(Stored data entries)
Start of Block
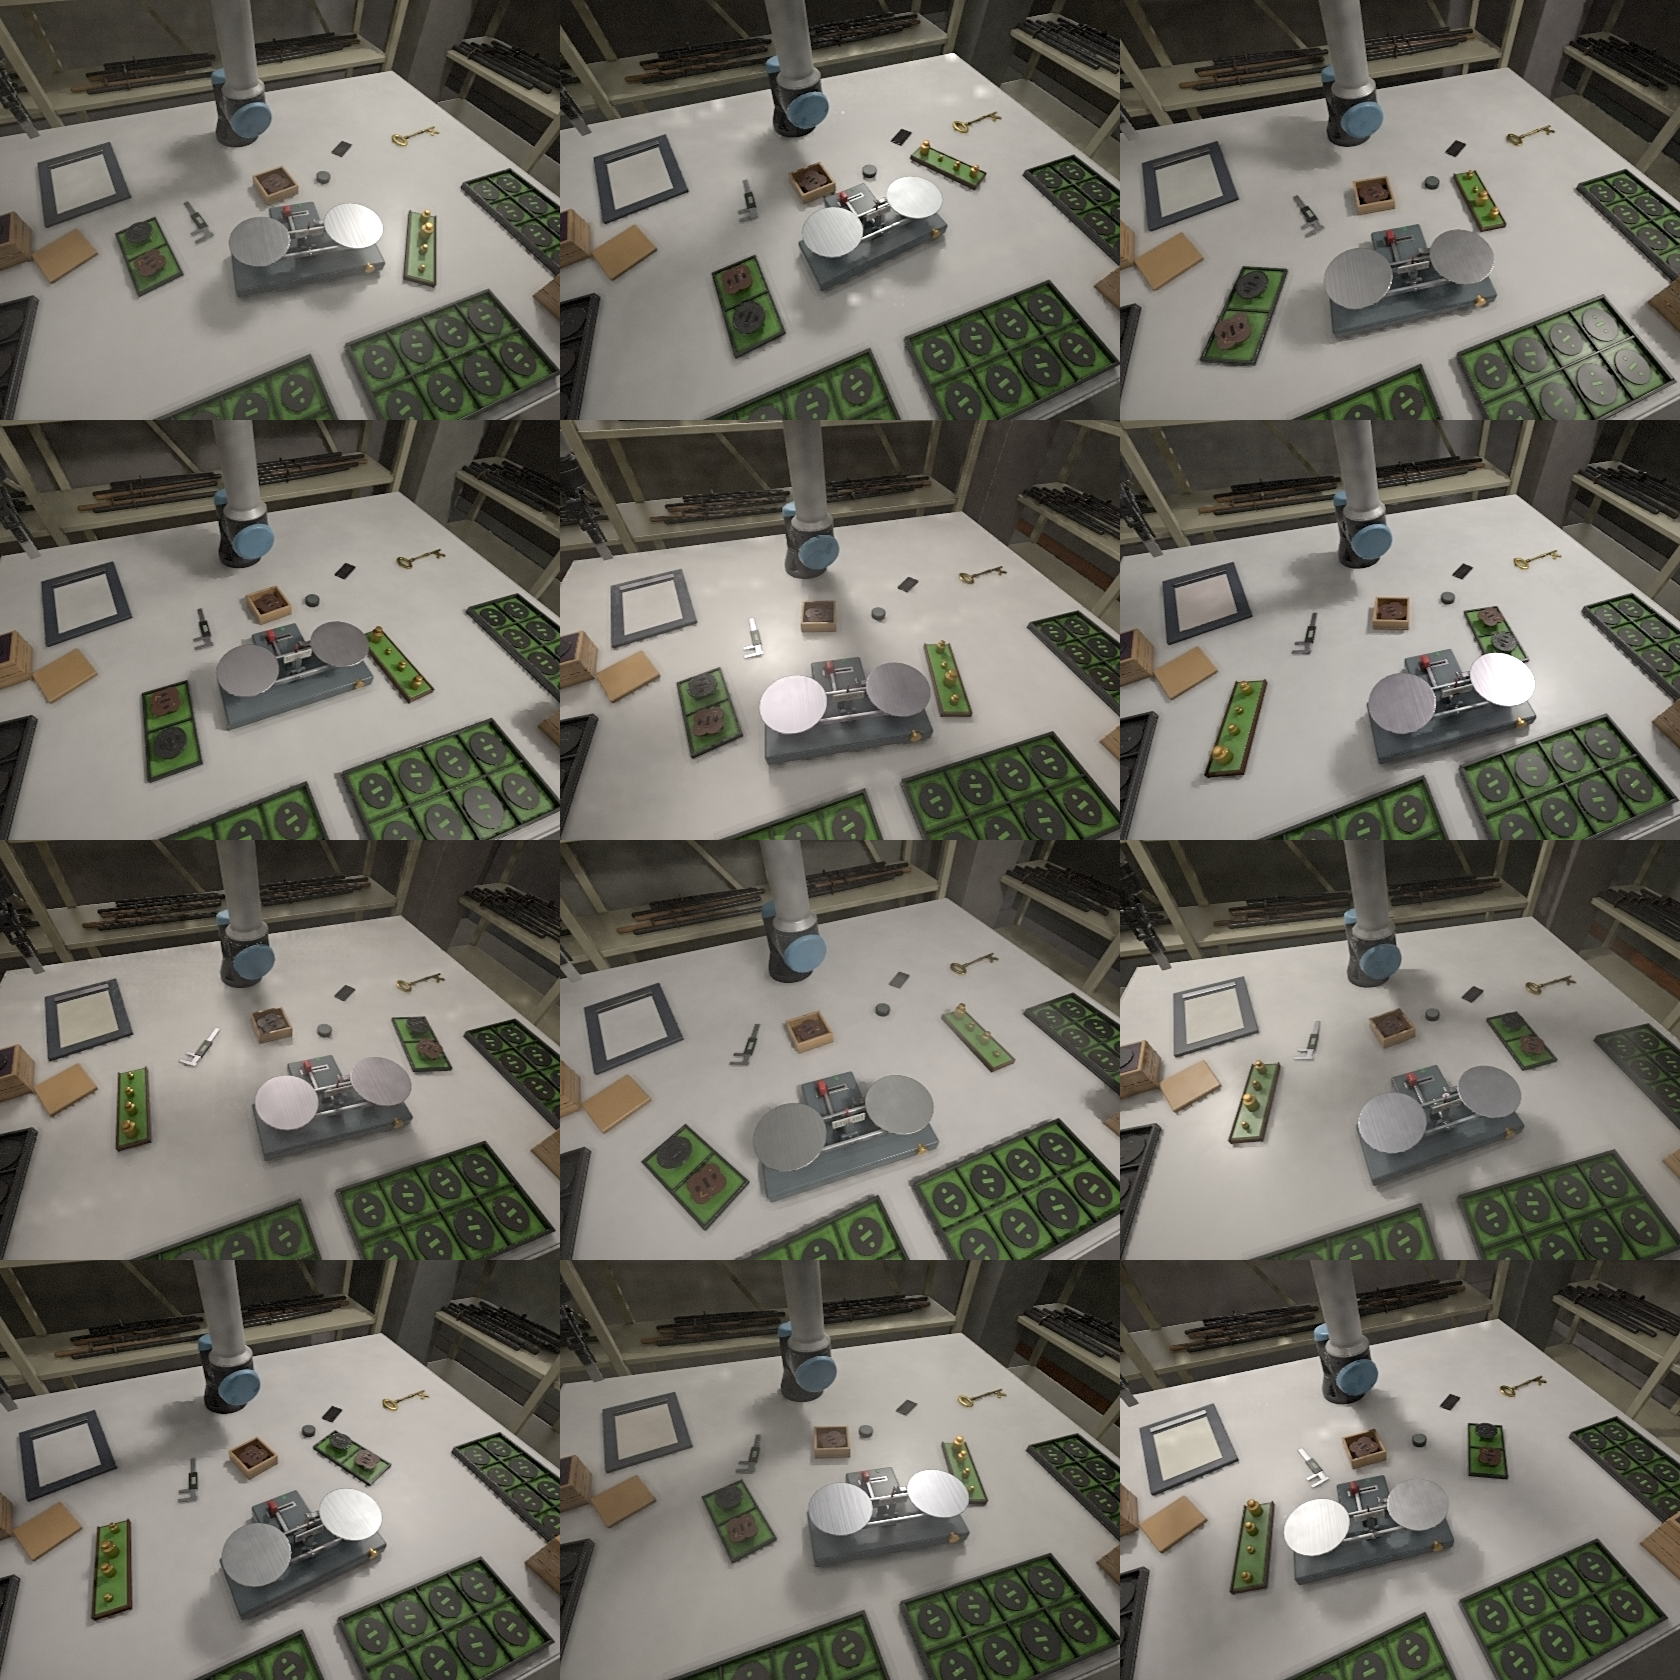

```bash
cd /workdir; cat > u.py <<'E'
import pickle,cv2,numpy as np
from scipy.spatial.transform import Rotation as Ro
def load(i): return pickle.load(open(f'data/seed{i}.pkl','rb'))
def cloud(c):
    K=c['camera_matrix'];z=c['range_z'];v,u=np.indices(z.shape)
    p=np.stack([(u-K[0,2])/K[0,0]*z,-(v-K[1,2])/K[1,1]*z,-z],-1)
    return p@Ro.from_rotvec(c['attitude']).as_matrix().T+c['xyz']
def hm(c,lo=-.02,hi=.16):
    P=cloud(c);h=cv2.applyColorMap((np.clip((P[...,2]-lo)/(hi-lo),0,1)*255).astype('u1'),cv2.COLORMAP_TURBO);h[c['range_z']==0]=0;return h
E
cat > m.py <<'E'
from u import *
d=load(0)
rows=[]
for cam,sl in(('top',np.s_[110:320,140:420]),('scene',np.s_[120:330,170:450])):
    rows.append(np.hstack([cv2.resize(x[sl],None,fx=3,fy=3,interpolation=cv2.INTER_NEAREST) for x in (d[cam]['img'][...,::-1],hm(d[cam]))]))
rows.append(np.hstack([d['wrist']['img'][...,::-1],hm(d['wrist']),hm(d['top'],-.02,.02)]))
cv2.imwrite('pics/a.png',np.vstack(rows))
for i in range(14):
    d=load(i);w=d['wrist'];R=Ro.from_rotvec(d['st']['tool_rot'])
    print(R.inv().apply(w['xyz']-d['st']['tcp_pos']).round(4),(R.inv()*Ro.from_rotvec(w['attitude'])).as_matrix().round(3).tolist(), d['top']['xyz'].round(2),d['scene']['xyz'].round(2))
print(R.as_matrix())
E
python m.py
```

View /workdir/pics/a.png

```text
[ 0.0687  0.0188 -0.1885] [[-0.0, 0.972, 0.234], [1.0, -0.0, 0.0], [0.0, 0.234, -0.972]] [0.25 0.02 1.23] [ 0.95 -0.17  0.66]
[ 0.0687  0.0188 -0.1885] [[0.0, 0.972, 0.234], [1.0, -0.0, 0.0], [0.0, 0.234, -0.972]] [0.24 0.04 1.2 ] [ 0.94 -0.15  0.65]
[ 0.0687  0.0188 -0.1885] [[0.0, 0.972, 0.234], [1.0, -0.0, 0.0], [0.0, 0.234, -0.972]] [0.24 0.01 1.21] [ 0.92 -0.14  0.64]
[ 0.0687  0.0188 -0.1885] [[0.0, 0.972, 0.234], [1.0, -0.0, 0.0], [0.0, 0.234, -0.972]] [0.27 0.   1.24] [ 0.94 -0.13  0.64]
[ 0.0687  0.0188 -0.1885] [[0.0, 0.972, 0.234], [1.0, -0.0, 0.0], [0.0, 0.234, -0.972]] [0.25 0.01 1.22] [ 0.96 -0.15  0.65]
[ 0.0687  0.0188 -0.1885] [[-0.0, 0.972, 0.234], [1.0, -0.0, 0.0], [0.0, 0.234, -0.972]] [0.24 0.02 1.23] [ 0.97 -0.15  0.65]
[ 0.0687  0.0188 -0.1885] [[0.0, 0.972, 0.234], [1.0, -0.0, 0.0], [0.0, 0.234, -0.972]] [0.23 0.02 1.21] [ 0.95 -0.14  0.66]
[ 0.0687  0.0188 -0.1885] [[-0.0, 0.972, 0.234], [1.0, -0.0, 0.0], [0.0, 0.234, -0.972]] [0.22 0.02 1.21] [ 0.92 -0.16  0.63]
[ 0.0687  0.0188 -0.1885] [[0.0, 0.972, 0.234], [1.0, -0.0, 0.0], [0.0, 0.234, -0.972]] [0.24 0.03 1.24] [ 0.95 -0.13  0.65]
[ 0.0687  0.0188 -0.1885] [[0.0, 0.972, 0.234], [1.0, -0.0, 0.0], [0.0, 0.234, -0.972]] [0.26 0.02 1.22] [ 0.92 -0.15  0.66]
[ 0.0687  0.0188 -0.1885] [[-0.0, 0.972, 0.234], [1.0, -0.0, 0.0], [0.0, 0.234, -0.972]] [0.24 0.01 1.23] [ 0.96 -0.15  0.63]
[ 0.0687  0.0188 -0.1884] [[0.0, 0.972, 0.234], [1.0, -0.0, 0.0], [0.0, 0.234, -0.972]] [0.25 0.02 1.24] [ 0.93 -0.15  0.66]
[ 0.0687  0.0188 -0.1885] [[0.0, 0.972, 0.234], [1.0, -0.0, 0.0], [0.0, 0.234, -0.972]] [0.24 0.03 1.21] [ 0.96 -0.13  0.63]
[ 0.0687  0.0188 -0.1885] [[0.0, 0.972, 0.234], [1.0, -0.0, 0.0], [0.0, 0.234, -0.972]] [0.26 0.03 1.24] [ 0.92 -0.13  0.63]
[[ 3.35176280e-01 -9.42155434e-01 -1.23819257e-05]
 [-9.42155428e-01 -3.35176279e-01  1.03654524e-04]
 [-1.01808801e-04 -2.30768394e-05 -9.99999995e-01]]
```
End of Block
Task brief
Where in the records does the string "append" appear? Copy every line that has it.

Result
    rows.append(np.hstack([cv2.resize(x[sl],None,fx=3,fy=3,interpolation=cv2.INTER_NEAREST) for x in (d[cam]['img'][...,::-1],hm(d[cam]))]))
rows.append(np.hstack([d['wrist']['img'][...,::-1],hm(d['wrist']),hm(d['top'],-.02,.02)]))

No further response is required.